His main interest has been concerned with aspects of antioxidant metabolism with a specific emphasis to selenium in relation to animal and human nutrition and reproduction, and has more that 350 research publications devoted to this subject, including 75 papers in peer-reviewed journals. In 1999 he received the prestigious John Logie Baird Award for Innovation for the development of "super-eggs" and in 2000, The World's poultry Science Association Award, in recognition of an outstanding contribution to the development of the poultry industry. For the last decade he has lectured in over 40 countries on various antioxidant-related topics.


Tobias Steiner

Tobias Steiner graduated from the University of Hohenheim in Stuttgart, where he also obtained his PhD in animal nutrition. Since 2005, he has been based in Austria as technical manager for Natural Growth Promoters at one of Europe's leading feed additives manufacturers.


Dr. Simon M. Shane

Dr. Simon M. Shane is an Emeritus Professor of the Department of Epidemiology and Community Health, School of Veterinary Medicine, Louisiana State University, where he was involved in teaching, research and service from 1979 through 2001. He currently holds an appointment as an Adjunct Professor in the Department of Poultry Science, North Carolina State University.

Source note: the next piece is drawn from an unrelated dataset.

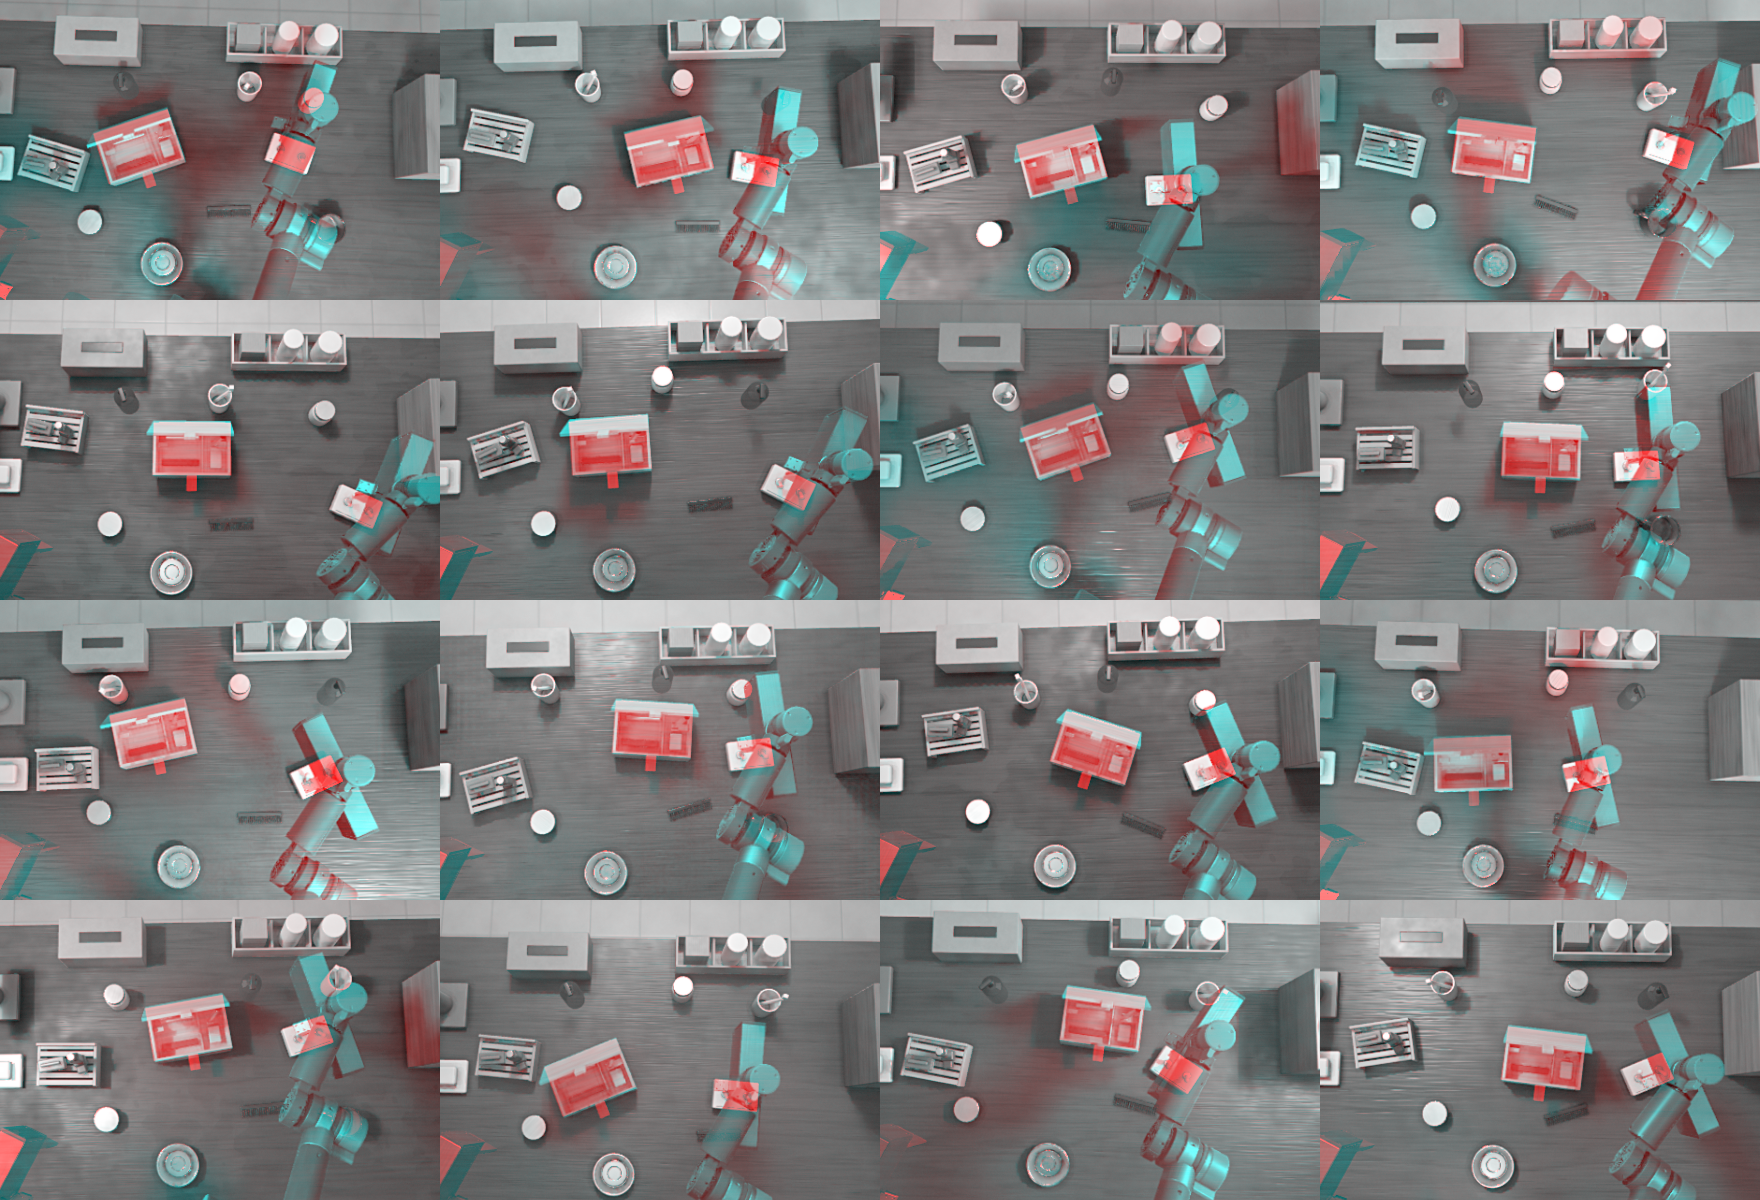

He obtained his veterinary degree from the University of Pretoria, South Africa, in 1964, and earned a Ph.D. in Poultry Nutrition from Cornell University in 1969. He subsequently earned a Masters degree in Business Leadership from the University of South Africa in 1975, while serving as a production director for a large integrated broiler producer in the Republic of South Africa.

He was awarded the Diploma of Fellowship of the Royal College of Veterinary Surgeons in 2001, is a 1991 Charter Diplomate of the American College of Poultry Veterinarians and the 2005 recipient of the AAAP Lasher-Botorff Award. Professor Shane is active in aspects of US and international broiler and egg production with special emphasis on biosecurity, economics and food safety, having consulted extensively in the Middle East, Africa and Asia.


Dr. Lucy Tucker

Dr. Lucy Tucker received her first degree in Biological Sciences from the University of Lancaster, and went on to complete a Ph.D. in monogastric nutrition and digestion at Harper Adams University College in the UK. Since 1995 she has worked in commercial animal nutrition, specializing in research, development and marketing of technical feed ingredients to improve nutrient delivery and digestion, and promote gastro-intestinal health. Based in New Zealand since 2005, she now works as a consultant nutritionist, reflecting her wide-ranging interest in topics allied to nutrition.